Did He Interview Himself?
Some of you are probably weary of Static continuously lobbing snark grenades at the Fort Worth Star-What-the-Hellagram and tv news crews, but somebody’s got to hold local media accountable (don’t expect a media outlet to ever declare: “This just in – we’re incompetent!”).
This month, eChaser, a newsletter directed at local journalists and public relations flaks, offers a column by Greater Fort Worth Public Relations Society of America prez Marc Flake, who described Star-T development managing editor Larry Lutz’s presentation at the PRSA January chapter meeting. Lutz, according to Flake, showcased upcoming changes “in the paper’s look and feel” and said the newspaper would cut back on some reporting and, in its place, refer readers to organizations’ web sites for more information.
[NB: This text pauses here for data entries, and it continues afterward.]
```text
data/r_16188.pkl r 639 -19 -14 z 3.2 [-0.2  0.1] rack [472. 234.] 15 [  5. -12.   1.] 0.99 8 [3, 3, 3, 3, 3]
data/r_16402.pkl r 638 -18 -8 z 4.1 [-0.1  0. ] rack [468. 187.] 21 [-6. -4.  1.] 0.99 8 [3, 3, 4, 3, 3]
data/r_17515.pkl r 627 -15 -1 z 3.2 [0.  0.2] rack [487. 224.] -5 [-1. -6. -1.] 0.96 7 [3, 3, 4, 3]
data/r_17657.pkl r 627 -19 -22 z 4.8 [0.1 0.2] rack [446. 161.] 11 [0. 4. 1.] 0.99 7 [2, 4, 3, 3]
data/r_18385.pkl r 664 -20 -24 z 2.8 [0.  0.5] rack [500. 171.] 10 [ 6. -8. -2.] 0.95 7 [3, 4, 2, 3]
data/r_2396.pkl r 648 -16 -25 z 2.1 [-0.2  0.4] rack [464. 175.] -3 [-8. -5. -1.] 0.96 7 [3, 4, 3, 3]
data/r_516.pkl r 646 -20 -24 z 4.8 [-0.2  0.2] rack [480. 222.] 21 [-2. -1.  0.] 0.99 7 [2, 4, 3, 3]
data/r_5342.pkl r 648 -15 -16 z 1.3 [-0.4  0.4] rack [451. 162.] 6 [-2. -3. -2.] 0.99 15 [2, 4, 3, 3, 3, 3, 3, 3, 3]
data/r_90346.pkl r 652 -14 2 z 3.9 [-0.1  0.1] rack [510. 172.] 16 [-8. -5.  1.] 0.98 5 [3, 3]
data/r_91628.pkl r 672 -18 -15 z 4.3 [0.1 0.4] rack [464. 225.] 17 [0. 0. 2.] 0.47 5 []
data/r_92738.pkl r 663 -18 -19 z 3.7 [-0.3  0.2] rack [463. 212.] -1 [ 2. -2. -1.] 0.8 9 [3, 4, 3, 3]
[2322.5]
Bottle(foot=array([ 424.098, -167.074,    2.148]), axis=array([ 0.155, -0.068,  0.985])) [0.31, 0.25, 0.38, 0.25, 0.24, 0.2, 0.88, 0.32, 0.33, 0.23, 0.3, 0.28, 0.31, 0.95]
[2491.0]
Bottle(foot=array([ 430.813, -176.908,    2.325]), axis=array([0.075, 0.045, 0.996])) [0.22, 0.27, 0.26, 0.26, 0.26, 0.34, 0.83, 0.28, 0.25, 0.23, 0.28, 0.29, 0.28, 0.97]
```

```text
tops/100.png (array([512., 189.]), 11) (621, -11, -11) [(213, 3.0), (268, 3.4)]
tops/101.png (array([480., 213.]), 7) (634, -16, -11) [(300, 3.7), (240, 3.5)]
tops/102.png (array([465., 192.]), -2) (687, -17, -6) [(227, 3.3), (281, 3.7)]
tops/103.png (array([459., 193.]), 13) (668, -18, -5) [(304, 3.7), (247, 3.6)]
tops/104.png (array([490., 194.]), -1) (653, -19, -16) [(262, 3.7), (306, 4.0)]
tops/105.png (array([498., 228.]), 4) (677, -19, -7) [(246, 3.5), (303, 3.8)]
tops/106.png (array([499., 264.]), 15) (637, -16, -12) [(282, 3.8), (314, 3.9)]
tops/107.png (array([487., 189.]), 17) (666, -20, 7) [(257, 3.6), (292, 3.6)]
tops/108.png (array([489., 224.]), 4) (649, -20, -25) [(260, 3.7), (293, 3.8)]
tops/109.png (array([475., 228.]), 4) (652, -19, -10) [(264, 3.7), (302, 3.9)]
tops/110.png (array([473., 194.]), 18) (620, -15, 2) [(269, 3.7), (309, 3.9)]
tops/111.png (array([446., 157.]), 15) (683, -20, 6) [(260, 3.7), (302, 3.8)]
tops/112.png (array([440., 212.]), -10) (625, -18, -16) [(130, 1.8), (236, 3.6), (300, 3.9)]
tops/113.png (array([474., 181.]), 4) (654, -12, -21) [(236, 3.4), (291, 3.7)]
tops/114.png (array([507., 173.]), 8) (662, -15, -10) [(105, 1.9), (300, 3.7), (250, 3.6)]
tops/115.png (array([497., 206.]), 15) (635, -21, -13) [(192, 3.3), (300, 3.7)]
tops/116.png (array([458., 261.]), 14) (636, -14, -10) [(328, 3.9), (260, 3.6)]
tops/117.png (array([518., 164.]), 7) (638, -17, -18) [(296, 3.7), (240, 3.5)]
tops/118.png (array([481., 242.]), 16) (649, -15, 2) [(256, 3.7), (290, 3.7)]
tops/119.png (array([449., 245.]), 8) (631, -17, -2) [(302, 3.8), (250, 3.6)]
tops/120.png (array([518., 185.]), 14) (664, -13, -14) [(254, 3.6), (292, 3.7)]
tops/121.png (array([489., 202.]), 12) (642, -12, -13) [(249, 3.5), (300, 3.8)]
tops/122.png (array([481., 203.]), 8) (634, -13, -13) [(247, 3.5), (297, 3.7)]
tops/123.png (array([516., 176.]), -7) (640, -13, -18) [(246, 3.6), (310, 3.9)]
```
Flake, a PR man at heart (he’s spokesman for Tarrant County), gushed about the possibilities: “… it’s not too farfetched to think that the public will start getting information directly from our sites, without the media filter.” Gee, wouldn’t governments and corporations love to do away with that pesky “media filter,” which is also translated as “journalistic pride” and “work ethic” and “devotion to truth?”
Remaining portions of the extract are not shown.